「なぁなぁ、知っとぉ?」はまだまだ続く
僕は小さい頃から、かなりの教えたがりだった。
まぁ程度の差こそあれ、小さい子はだいたいは教えたがりだけど。
「なぁなぁ、知っとぉ?(ねぇねぇ、知ってる?)」と、自分が先に知ったことを人に教えたがる。
でもそのうち、たいていのことは多くの人が既に知っていることを知る。
自分の知識の範囲が狭いうちは、いくら自分が「へぇ!」と思ったところで、まだまだそれは他の人にとっては知識の範囲内なのだ。
なんや、知ってるんか…のガッカリをなくすには、自分の知識を広げ、他人が気にも留めないことに目を向けることが大切だと身に沁みた。
***
大学3回生で僕はひょんなことから編集のバイトを始める。
趣味のレタリングが仕事になったらと思い、何を勘違いしたか編集プロダクションに連絡を取って面接を受けた。

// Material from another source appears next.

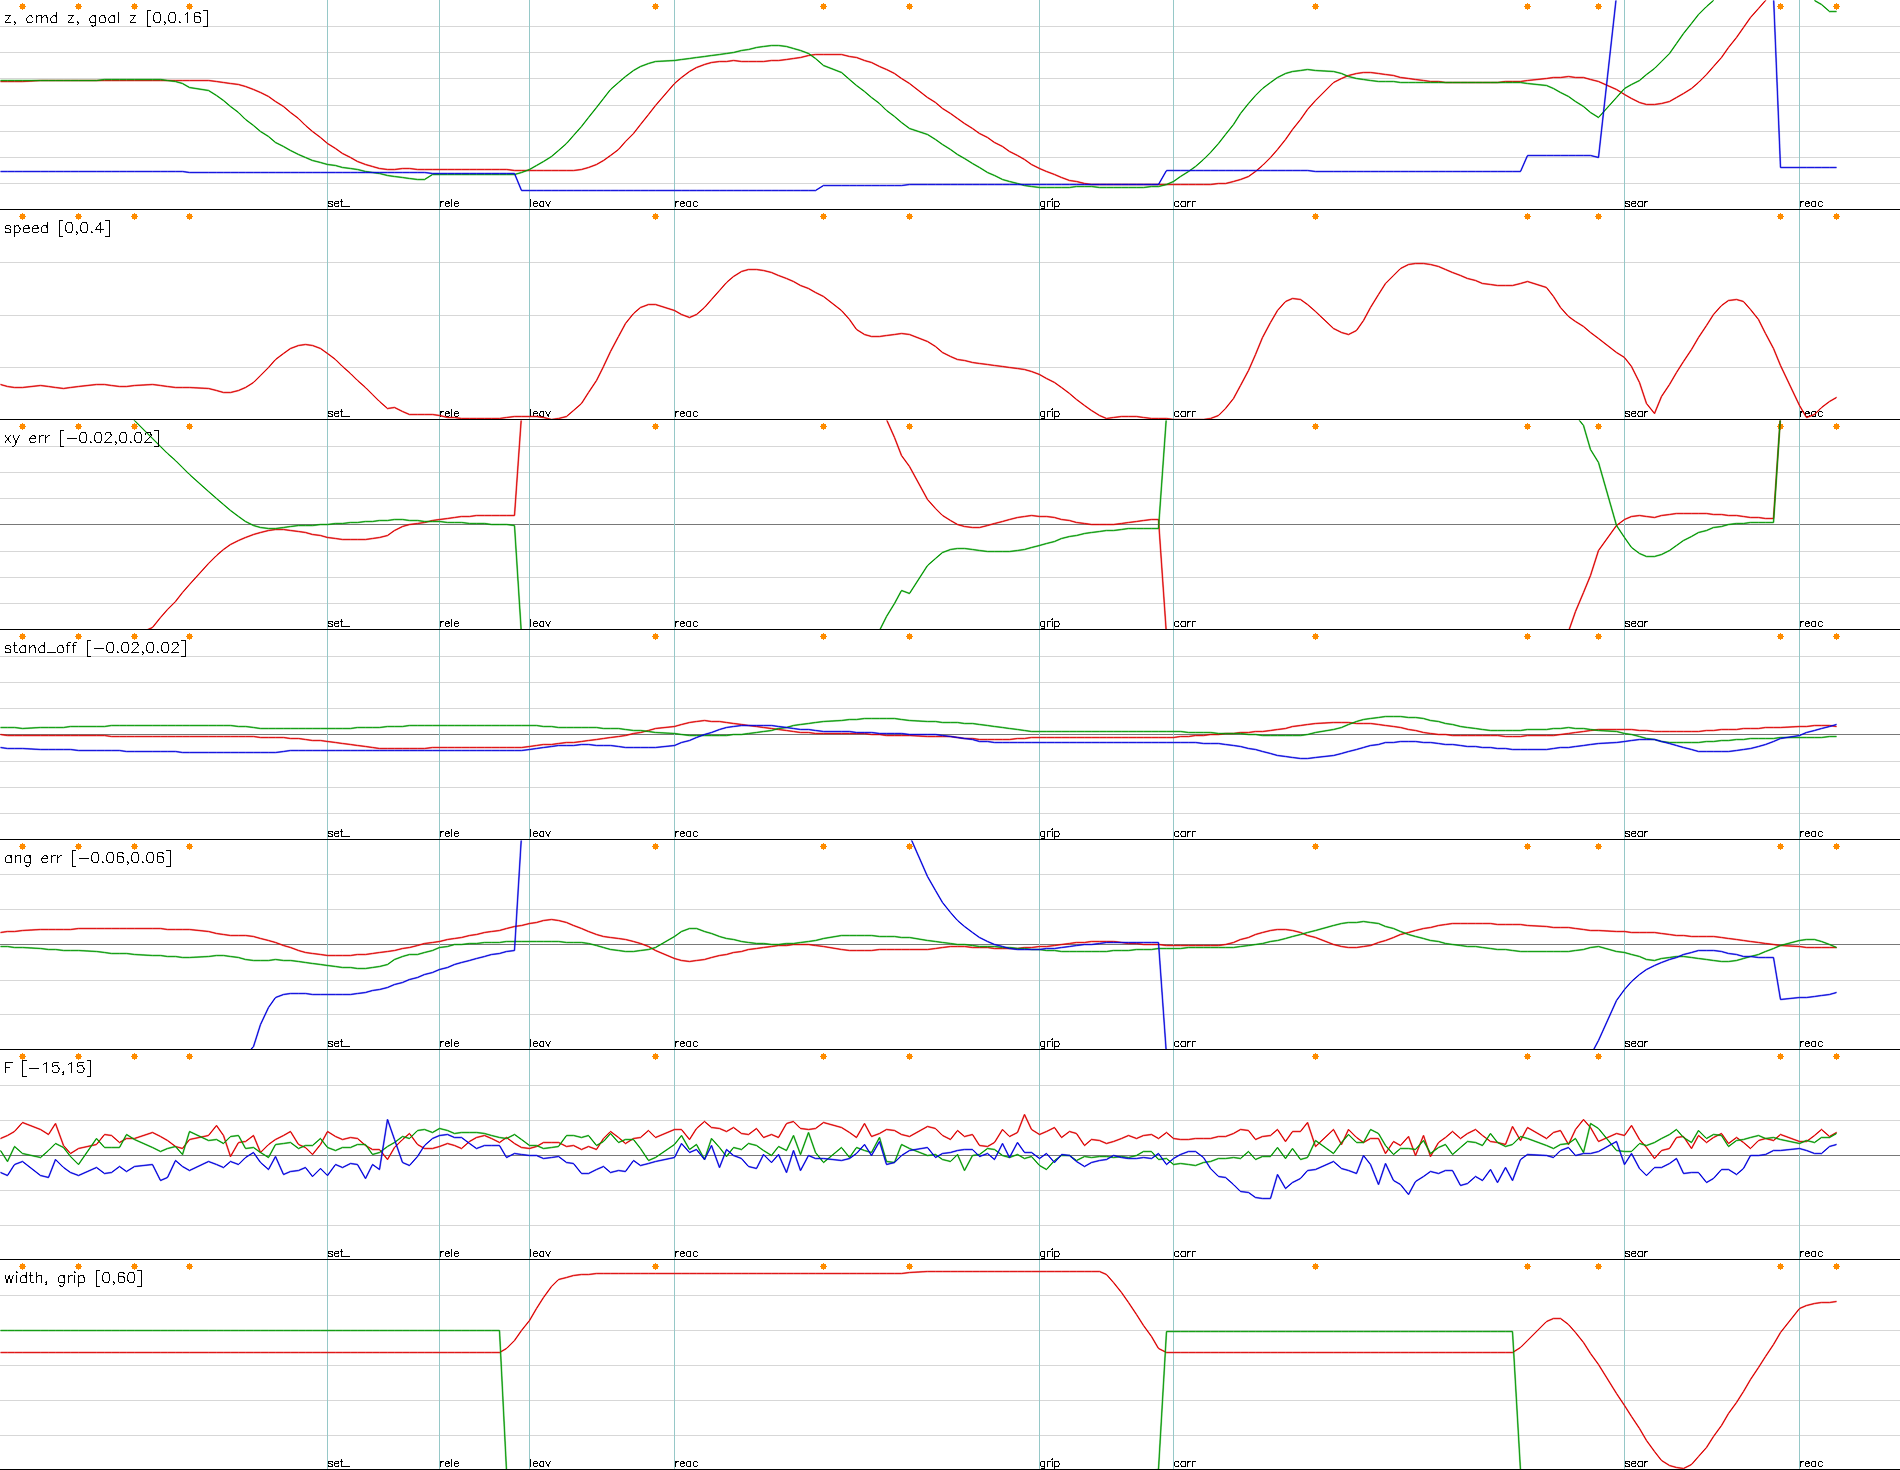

そんな仕事はないなぁ、とプロダクションの主宰者は残念そうな表情を見せたが、なぜか僕は採用になった。
この出会いが僕の人生を大きく変えることになる。
僕はそこで本を作る喜びを知った。
「なぁなぁ、知っとぉ?」を仕事にできると知ってしまったのだ。
そして工学部卒というのに、百科事典と人文書の出版社に就職した。
僕が配属されたのは、日本史書籍の編集部。
編集者は、自分の関心に根ざしたアンテナを高く張り、ひねり出した企画に適任な著者に執筆を依頼する。
そして著者から上がってきた粗い原稿を磨き、一冊に仕上げるのが仕事だ。
自分の中、著者の中にくすぶる思いがスパークし、新たな価値を生み出す。
張ったアンテナが独自のものであればあるほど、生み出した価値は「なぁなぁ、知っとぉ?」に値するものとなる。
***
僕はその後、いろいろあって出版社を離れる。
次の職場に選んだのは、愛媛の山中の村おこしだ。
どんな地域にも固有の価値があるのに、地元の目にはそれはあまりにあたりまえで、見落とされてしまうことが多い。
村おこしとは、それを拾い、磨いてその地の宝として発信し、得た評価の高まりを地域に還元することで地域が自信を取り戻す一助とする取組だ。
僕が移住した地では無農薬茶がその地固有の価値だった。
「なぁなぁ、知っとぉ?」――地道にその価値を発信し続け、それは全国的に高い評価を得るところとなる。
その地の商品は全国各地にファンを生み、また多くの人が全国からその地に足を運ぶようになった。
僕は使命を終えて20年の山暮らしを終えたが、今でもその賑わいは続き、地域住民はそれまでの自分たちの歩みに自信を持てたように見える。
***
いろんな人から「よくこんな畑違いの仕事に飛び込んだね」と言われたが、僕にとっては、出版も村おこしも根っこは同じ「宝探し」。
ある日気づいたら活動の場が転じていたという感覚なのだ。
人はそれを、天職というのだろう。
これまで長らく、小学生から大学生までのキャリア形成にも関わってきた。
僕の関心は対象が地域であれ、商品であれ、人物であれ変わらない。
自分には何もないとかぶりを振る学生の、内面にある価値を呼び覚ます。
みんなキラキラの価値にあふれているのに、もったいないよ。
そこにある本質。
時としてそれは、キャッチーでビビッドな表層に覆われ、またプライドや虚栄が邪魔をして埋もれ、見えなくなる。
「埋もれた原石を見つけ、磨いて宝石となすこと」
やはりそれは僕にとって最大の、そして一貫する人生のテーマだ。
「なぁなぁ、知っとぉ?」はまだまだ続く。